Jennifer V. Hughes in Building Operations on March 6, 2014
The most significant may be Local Law 111 of 2013, which addresses the complicated rules that govern backup power generators that can be used in condos and co-ops in the event of an emergency. "This law removes barriers," says Cecil Scheib, chief program officer for the Urban Green Council.
Lowdown on Elevators
Previously, if a cooperative or a condominium wanted to install a backup generator, the machinery had to power a list containing such items as emergency and safety lighting and an elevator for each building.

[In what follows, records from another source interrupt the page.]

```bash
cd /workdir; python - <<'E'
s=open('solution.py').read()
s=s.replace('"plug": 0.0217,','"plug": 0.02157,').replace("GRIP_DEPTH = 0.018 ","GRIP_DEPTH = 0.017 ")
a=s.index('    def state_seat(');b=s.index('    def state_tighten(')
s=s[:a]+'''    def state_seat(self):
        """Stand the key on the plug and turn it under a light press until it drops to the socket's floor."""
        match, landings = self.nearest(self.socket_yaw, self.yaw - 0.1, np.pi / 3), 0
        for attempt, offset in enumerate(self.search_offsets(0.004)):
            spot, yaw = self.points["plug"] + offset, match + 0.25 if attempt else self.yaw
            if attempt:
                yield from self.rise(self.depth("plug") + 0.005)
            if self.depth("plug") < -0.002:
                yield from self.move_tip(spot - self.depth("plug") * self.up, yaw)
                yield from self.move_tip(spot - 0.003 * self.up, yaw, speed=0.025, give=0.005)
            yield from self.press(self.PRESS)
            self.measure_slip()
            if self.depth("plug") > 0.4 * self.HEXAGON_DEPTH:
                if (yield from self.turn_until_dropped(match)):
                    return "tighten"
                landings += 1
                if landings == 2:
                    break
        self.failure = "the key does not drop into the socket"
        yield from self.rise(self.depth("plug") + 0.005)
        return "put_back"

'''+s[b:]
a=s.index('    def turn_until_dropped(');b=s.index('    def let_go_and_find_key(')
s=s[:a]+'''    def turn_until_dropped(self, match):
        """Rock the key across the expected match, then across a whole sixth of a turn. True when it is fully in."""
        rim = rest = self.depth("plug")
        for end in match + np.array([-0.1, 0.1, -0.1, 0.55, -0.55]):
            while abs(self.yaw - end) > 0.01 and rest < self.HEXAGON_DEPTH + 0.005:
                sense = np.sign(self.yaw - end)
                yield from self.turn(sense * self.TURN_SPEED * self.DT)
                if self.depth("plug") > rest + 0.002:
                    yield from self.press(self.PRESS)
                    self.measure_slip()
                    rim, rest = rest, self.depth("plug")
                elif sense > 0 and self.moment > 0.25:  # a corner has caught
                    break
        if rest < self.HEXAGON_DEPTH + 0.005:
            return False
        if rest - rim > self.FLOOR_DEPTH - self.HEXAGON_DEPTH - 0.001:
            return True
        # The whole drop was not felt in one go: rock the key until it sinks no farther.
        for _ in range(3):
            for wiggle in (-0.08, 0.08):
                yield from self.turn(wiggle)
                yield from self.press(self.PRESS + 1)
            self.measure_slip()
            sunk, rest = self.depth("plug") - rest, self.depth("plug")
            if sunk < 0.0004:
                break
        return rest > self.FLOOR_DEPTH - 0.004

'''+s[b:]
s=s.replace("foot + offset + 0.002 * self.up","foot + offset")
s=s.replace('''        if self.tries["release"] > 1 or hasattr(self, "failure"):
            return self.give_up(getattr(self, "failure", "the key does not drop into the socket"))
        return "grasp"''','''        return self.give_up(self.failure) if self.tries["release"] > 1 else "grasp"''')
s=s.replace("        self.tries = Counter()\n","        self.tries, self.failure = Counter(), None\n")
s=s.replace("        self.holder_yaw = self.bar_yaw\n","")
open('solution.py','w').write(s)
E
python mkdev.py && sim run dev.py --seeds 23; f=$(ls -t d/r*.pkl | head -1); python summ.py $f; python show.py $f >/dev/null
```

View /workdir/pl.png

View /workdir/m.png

One of the most crucial changes in the new law is that existing buildings that voluntarily decide to install generators do not have to power elevators if they are 125 feet or lower (about 10 to 12 stories).
"It means you can buy a smaller generator, which costs less and can fit into a smaller space," says Scheib. "If you are using fuel oil to power the generator, you need to store less fuel with a smaller generator. All sorts of options open up." But some close down: residents will have to walk up and down the stairs because they don't have an elevator.
The experts say it is difficult to ballpark how much this could reduce costs, but Jon Weiskopf, senior engineer for Steven Winter Associates, says it could be about 30 percent cheaper to install a generator that doesn't need to carry an elevator on the load.
Fuel Me Once….
Another big change deals with fuel type. Previously, condos and co-ops could use only generators designated as "emergency." Now they can use those called "standby." One of the key differences? Standbys are permitted to have a longer time to start up (about 60 seconds compared with about 10 seconds), and natural gas generators are more likely to need those additional seconds to start. So the change in designation makes it easier to use natural gas, which would be the preferred option for many owners.
One change that could add to the cost of generators is that if they run on fuel oil, owners must keep at least six hours of fuel on site compared to the old standard of two, says Doug Lane, principal of Lane Engineering Consulting, which does generator work in New York City. While many building owners would want to have larger tanks anyway, those cost more.
Local Law 111 also specifically allows condos and co-ops to use fuel cell generators for backup power — a practice that was previously not permitted. This type of generator uses natural gas to create power and heat through a chemical process; residential buildings typically use them to power part of their load during normal operations. "Not a lot of people have fuel cells," says Scheib, "but this might make it more attractive because it will also count as your backup generator."